SU(2) graph invariants, Regge actions and polytopes

TL;DR

This paper analyzes the large spin asymptotics of SU(2) graph invariants, extending previous results to more general configurations, and confirms the asymptotic formulas numerically at relatively low spins.

Contribution

It generalizes the large spin asymptotic analysis of 15j symbols to broader SU(2) graph invariants and explores the geometric interpretations of saddle points.

Findings

Asymptotic formulas match numerical data within a few percent at spins around 10.

Identifies new geometric configurations called angle-matched twisted geometries.

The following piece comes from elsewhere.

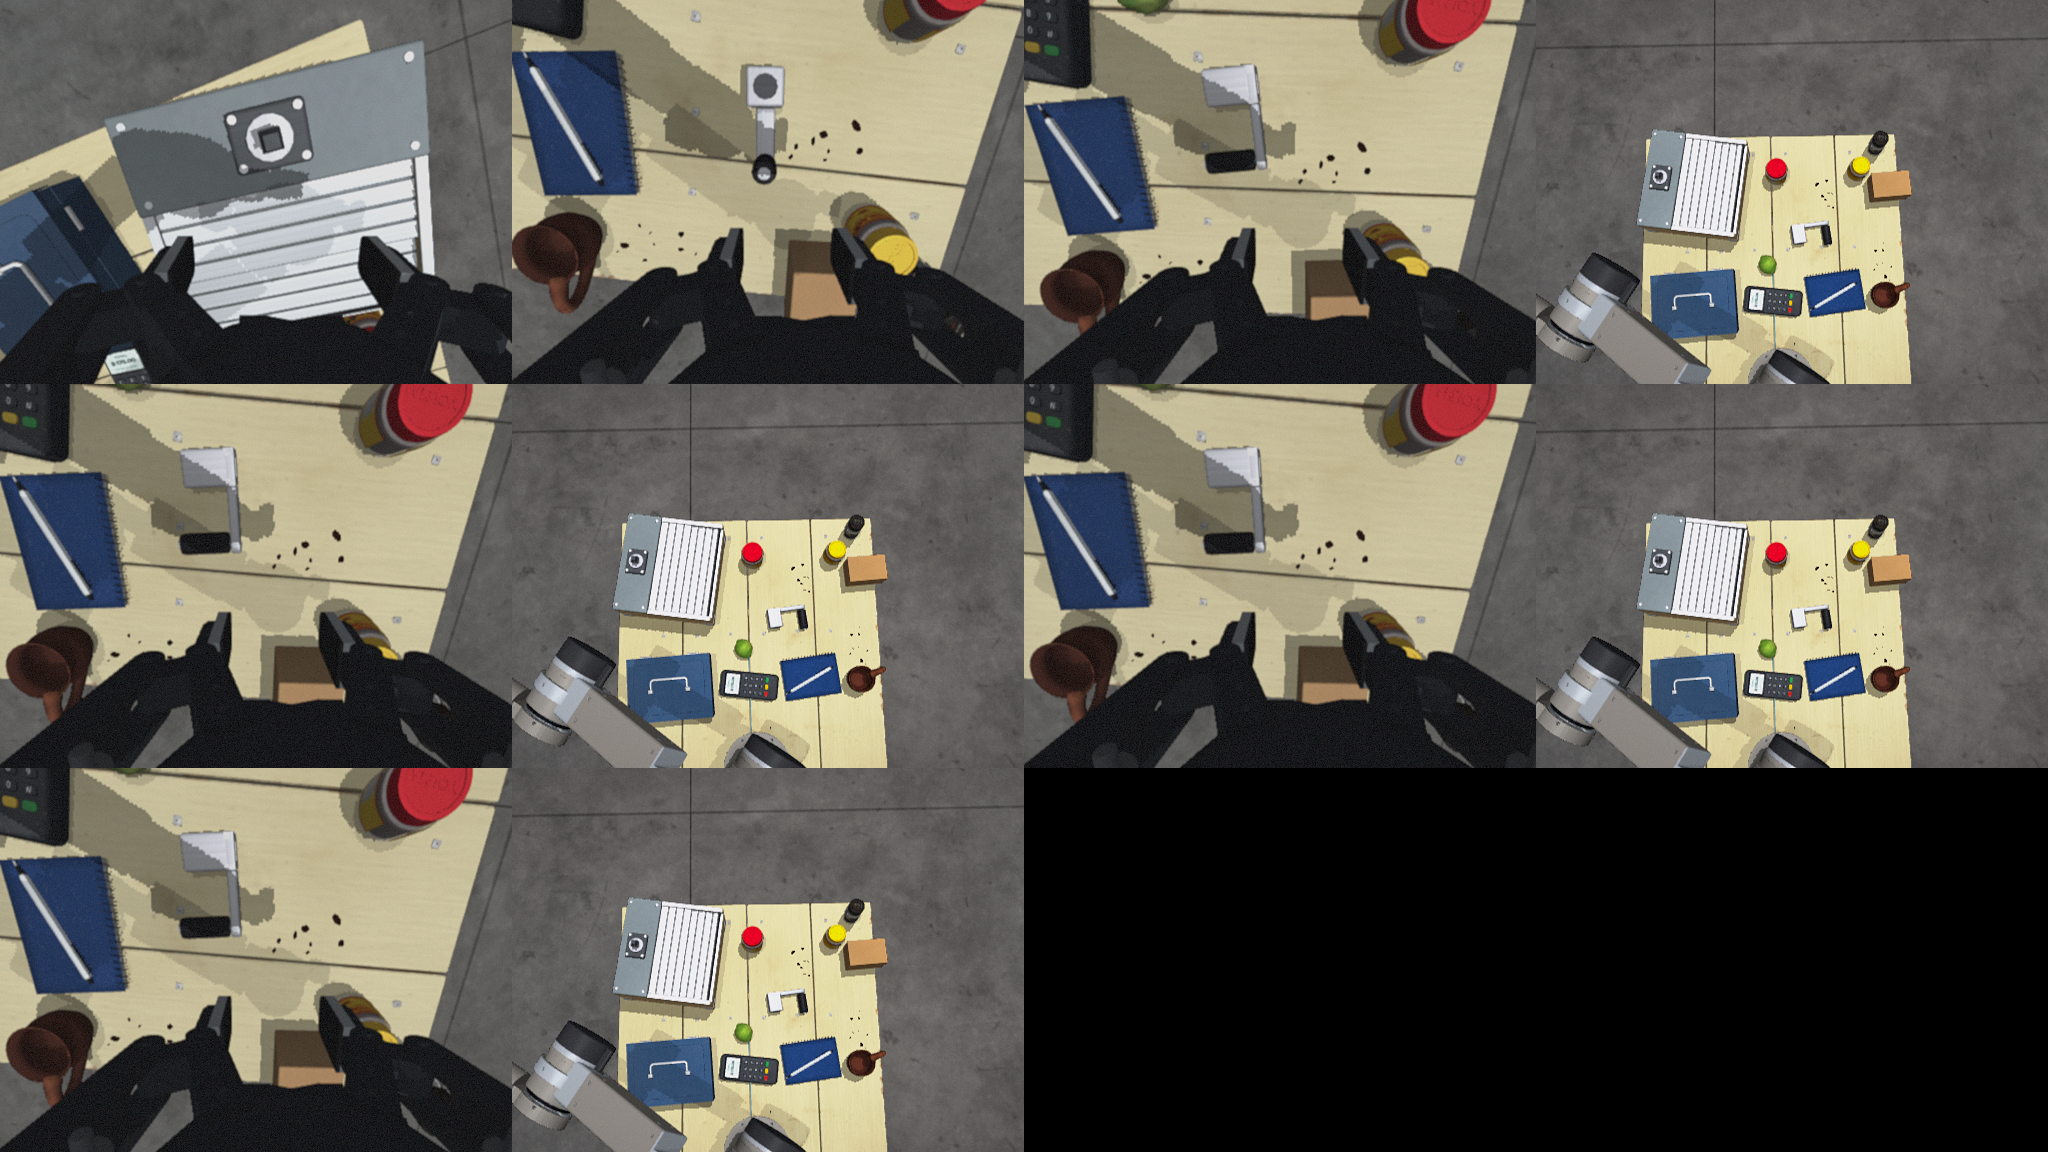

Extends the understanding of Regge actions to more general polytope-based structures.

Abstract

We revisit the the large spin asymptotics of 15j symbols in terms of cosines of the 4d Euclidean Regge action, as derived by Barrett and collaborators using a saddle point approximation. We bring it closer to the perspective of area-angle Regge calculus and twisted geometries, and compute explicitly the Hessian and phase offsets. We then extend it to more general SU(2) graph invariants, showing that saddle points still exist and have a similar structure. For graphs dual to 4d polytopes we find again two distinct saddle points leading to a cosine asymptotic formula, however a conformal shape-mismatch is allowed by these configurations, and the asymptotic action is thus a generalisation of the Regge action. The allowed mismatch correspond to angle-matched twisted geometries, 3d polyhedral tessellations with adjacent faces matching areas and 2d angles, but not their diagonals. We study these geometries, identify the relevant subsets corresponding to 3d Regge data and flat polytope data, and discuss the corresponding Regge actions emerging in the asymptotics. Finally, we also provide the first numerical confirmation of the large spin asymptotics of the 15j symbol. We show that the agreement is accurate to the per cent level already at spins of order 10, and the next-to-leading order oscillates with the same frequency and same global phase.